Невзирая на то, что сами видят, люди приходят к выводу, который их лично устраивает. Естественно было бы ожидать, что после того, как человек увидит правду, он прозреет. Но вместо этого получается, что все, что люди видят, они используют для того, чтобы утвердиться в собственном уже сложившемся мнении.
— Иногда говорят о том, что только с началом войны появилось нечто вроде украинской национальной идентичности.
— До войны мы были политически аморфны. Наша национальная идентичность (хотя и были люди патриотических взглядов) начиналась и заканчивалась чем-то вроде: «Мы живем тут. Называется это Украиной».
Теперь у нашей национальной идентичности более ясные очертания, но она получает националистическое наполнение, и я, как уроженка Донецка, не вижу в этом ничего хорошего. По-моему, было бы лучше, если бы мы смогли сесть за стол и создать некую интегрированную, обусловленную территорией идентичность. Но вместо этого мы остановились на очень упрощенной и националистической интерпретации: быть украинцем — значит говорить по-украински, ненавидеть Россию… и тому подобные глупые концепции.
— Недавно Вы в очередной раз ездили в прифронтовые области Восточной Украины. Как Вы думаете, есть ли нечто общее в том, как люди по обе стороны фронта воспринимают войну?
— В определенном смысле общего у них становится все больше, хотя это касается только регионов, охваченных войной. Раньше все судили о политике и идеологии, а теперь теряют доверие к ним. По обе стороны фронта люди мучаются из-за разрушенной инфраструктуры. Им трудно попасть в больницу, навестить родственников… А когда война осложняет твою жизнь, ты постепенно начинаешь думать: «Идите воюйте куда-нибудь в другое место, а нам дайте пожить спокойно».
Такая точка зрения становится все более распространенной по обе стороны фронта. В 2014 году подобное было редкостью, а теперь то и дело слышишь: «Ведь там такие же люди. Мы просто хотим жить так же, как и до войны, ездить в Донецк в больницу, в банк. Мы хотим, чтобы все странное, что здесь происходит, прекратилось».
А знаете, что послужило причиной? Невероятный идеологический подъем. Люди поверили, что происходит нечто исторически важное, и что от них требуется жертва во имя высшей цели. Однако по прошествии четырех лет пришло разочарование: «О какой высшей цели мы тут, черт возьми, говорим? Оставьте нас в покое. Мы вам больше не верим». По обе стороны люди поняли, что ими воспользовались, и что в этой войне борются политики, а они сами — только заложники. То есть люди больше не хотят повторения случившегося, и я считаю это шагом вперед.
— Каким Вы хотели бы видеть завершение этого конфликта? По-Вашему, реален ли подобный сценарий?
— Я бы сама хотела знать ответ на этот вопрос. Я даже не знаю, чего хотеть.

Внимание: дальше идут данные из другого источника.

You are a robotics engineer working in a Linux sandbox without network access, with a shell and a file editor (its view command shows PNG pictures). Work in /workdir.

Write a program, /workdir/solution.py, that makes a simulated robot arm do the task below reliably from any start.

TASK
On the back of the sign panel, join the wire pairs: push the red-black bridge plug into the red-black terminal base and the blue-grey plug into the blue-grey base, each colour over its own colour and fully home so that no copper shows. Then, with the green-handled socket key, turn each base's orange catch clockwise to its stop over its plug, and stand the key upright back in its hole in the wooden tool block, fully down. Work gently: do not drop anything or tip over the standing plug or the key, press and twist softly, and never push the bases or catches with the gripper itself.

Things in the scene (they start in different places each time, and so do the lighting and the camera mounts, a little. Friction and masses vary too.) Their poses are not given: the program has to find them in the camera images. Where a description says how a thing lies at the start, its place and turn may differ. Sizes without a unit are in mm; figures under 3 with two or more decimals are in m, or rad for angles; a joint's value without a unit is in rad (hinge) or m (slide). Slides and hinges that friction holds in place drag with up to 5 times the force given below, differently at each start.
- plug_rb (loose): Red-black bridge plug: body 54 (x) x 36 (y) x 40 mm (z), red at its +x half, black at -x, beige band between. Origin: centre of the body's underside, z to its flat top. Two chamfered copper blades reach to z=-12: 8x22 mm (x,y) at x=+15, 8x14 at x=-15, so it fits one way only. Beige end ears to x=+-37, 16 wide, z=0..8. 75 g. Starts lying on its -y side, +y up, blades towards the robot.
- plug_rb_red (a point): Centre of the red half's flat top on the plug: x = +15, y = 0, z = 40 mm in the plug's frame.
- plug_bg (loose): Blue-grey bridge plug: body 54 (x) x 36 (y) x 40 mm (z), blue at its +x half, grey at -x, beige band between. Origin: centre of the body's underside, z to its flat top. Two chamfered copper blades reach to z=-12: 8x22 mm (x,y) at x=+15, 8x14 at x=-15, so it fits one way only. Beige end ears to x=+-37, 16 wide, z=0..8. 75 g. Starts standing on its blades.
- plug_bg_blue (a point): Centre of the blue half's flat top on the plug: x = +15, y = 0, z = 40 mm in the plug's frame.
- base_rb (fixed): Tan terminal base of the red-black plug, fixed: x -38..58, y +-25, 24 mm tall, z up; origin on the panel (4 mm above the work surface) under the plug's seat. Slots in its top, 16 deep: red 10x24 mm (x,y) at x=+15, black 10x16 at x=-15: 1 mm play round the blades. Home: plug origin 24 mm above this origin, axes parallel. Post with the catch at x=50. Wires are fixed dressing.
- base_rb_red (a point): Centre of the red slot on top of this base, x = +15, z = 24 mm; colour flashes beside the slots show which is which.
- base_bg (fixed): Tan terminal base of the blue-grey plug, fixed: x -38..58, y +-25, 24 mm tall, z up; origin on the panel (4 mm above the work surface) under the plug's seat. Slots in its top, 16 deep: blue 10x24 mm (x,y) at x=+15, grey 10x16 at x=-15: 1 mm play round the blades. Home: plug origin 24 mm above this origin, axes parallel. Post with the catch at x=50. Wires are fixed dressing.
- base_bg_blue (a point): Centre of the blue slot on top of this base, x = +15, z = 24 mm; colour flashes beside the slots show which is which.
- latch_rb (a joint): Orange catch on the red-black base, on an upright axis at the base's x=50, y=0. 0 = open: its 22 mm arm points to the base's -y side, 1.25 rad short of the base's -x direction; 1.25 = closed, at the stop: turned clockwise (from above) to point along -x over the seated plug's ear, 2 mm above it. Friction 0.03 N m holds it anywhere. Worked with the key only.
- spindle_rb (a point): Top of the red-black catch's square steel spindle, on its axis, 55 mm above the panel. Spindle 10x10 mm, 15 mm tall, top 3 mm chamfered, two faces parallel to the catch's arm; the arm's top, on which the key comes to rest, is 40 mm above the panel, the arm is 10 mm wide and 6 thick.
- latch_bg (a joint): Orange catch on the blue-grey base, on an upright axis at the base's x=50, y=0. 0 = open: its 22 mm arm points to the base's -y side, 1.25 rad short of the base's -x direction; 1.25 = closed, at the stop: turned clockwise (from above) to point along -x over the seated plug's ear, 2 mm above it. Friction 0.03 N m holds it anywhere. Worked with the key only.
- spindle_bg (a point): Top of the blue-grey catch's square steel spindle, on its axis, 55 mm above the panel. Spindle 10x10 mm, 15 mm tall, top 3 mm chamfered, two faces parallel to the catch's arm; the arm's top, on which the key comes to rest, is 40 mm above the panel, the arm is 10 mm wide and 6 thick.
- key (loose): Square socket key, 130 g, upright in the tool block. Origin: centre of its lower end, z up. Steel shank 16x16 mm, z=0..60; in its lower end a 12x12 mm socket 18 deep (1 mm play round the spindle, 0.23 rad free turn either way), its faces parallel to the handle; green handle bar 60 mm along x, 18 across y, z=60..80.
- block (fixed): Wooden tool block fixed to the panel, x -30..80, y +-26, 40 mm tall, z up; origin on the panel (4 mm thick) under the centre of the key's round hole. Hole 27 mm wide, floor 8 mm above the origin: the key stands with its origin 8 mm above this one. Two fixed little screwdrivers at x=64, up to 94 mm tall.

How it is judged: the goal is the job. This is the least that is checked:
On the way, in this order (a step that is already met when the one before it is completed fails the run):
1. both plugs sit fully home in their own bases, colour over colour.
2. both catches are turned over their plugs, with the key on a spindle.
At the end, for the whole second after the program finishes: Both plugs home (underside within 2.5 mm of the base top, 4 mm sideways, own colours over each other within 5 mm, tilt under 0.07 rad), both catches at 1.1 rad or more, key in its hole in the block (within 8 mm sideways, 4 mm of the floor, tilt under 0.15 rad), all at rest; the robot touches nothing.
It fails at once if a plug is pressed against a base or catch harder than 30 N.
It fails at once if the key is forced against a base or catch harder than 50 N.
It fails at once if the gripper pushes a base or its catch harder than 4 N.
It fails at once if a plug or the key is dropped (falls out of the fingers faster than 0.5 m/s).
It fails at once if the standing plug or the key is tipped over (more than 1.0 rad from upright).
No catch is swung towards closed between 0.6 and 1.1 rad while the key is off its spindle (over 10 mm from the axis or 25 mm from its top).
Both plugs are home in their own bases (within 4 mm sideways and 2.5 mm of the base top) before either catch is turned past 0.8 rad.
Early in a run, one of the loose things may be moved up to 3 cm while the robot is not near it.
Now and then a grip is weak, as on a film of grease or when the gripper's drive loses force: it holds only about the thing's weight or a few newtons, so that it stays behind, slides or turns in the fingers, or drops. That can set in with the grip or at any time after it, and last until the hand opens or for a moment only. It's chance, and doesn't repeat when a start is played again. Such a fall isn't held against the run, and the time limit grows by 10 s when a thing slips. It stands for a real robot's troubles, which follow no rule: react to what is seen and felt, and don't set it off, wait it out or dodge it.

В какой-то момент люди вроде меня надеялись, что все происходящее — лишь недоразумение, которое мы преодолеем и снова станем частью Украины, будем жить, как и прежде. Трудно было смириться с тем фактом, что вернуть обратно уже ничего нельзя.
Даже если бы каким-то чудом Донбасс присоединился к Украине, на практике мне это кажется нереализуемым. По прошествии четырех лет у обеих сторон накопилась огромная неприязнь друг к другу. Инфраструктура и экономика рассоединяются. Остаются невыясненными вопросы прав собственности, а также юридической ответственности тех, кто с обеих сторон принимал участие в боях. Достижение хоть какого-то соглашения потребовало бы титанических усилий, на которые здесь мало кто способен.
Россия, что совершенно ясно, не собирается присоединять Донбасс, у которого нет никакого правового статуса, и не собирается как-то иначе облегчать его участь. Никто не считает этот вариант вероятным, даже местное руководство. Сложившаяся ситуация мне напоминает историю Берлинской стены: ничего никуда не сдвинется, пока не произойдет какое-нибудь масштабное геополитическое изменение. Я только надеюсь, что доживу до этого.